During the return flight, he happily held forth for several hours to a reporter on the subject of environmental damage on the island, when many state officials might have been content to take a few hours’ rest.

The Gazprom Dimension

Mitvol insists that his attack on Sakhalin-2 carries no ulterior motive, shrugging off a widespread belief that the state is putting pressure on Shell so that negotiations over Gazprom’s entry into the project swing in the gas giant’s favor.

“Now is the best time, and where are they? Why isn’t Gazprom taking it now?” Mitvol said of Shell’s invitation last year to Gazprom to take a 25 percent stake in the project in return for a 50 percent stake in Gazprom smaller Zapolyarnoye field in west Siberia.

Gazprom walked out of talks with Shell this spring, after the British-Dutch oil major doubled cost estimates for Sakhalin-2 to $22 billion.

“Gazprom simply walked away after the audit, because nothing is going right there,” Mitvol said. “The costs weren’t confirmed, it’s all a mirage.

“They will only join the project if you offer them an enormous amount of money,” he added.

Reports on Monday that Shell had offered Gazprom a majority stake in the project suggested that the pressure from Mitvol and others may have produced a result.

Ahead of Monday’s news, a source at Gazprom said negotiations with Shell were contingent on the outcome of Mitvol’s investigation.

“These talks can go on after the questions brought up by the Russian leadership and its agencies, namely the environmental agency, are resolved,” the source said.

Mitvol may not have had orders from on high, Maslov said, but “he can be slapped down, and the fact that they’re not slapping him down shows he does have political sanction.”

Yet Mitvol insists his cause is genuine. Above all, he claims deep patriotism and does little to hide his scorn for Sakhalin-2 — the country’s only major oil and gas project without a Russian partner.

“Of course, ecological questions are the ones I deal with, but to explain the situation we must ask, ‘Why are former government officials working there?'” Mitvol said.

Igor Ignatyev, who was head of the Kremlin press service from 1995 to 1996 and spokesman for the Security Council from 1996 to 1998, now holds the post of vice president in Sakhalin Energy, the company that operates Sakhalin-2 on behalf of Shell and minority shareholders Mitsui and Mitsubishi.

Mitvol said a former deputy energy minister, Gurami Avalishvili, also had held a senior post in the company, but Sakhalin Energy could not confirm this.

“There exists a moral question,” Mitvol said. “In a Russian state-run company like Gazprom, it’s fine if officials work there. But to have Russian officials who gave approval to the project working [for Sakhalin Energy], that poses an ethical problem.”

Mitvol said the stage was set for a huge lawsuit against Sakhalin Energy. He is seeking $15 billion in compensation for purported environmental damages on and around the island, and is seeking to have the company charged with knowingly covering up the extent of those damages. A team of New York- and London-based lawyers was due to present the agency with a proposal Tuesday, Mitvol said, declining to name the firm.

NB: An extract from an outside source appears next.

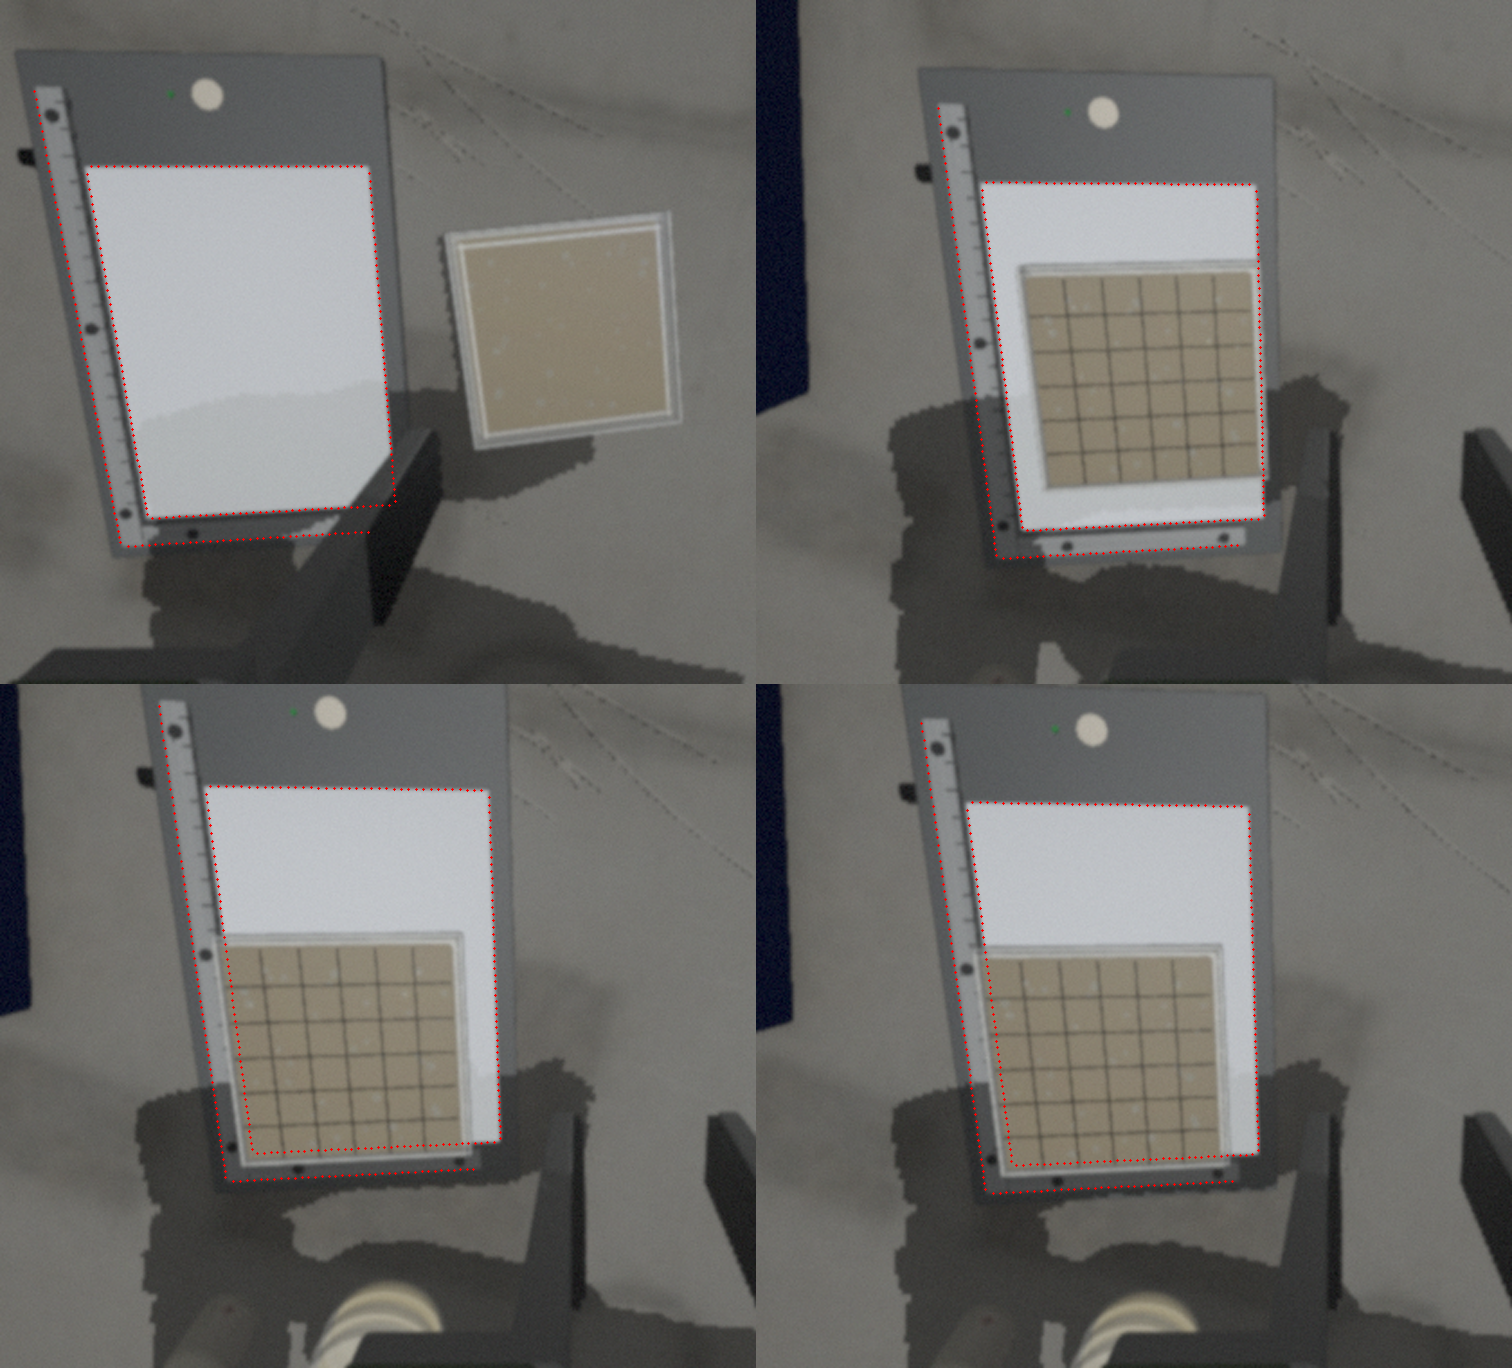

Mitvol says he will then seek approval for the lawsuit from Prime Minister Mikhail Fradkov. Sakhalin Energy has denied that any cover-up took place.

“We have very authoritative American sources on our side, while they have former government officials,” Mitvol said.

Under the production sharing agreement signed between Shell and the Russian government in 1994, any disputes should be heard by an international arbitration court in Stockholm and be governed by New York law.

“Sometimes, of course, you get depressed,” Mitvol said. “But on the other hand, I know I can’t walk away from this. If I left, the situation would be completely awful.”

Mitvol, 40, dismissed any talk of running for higher office, saying Russia was not yet ready to elect a Jew as president.

He also ruled out taking part in the State Duma elections set for next fall. “Working in the Duma is useless. Your voice isn’t heard there.”

And being heard, above all, appears to be what Mitvol wants.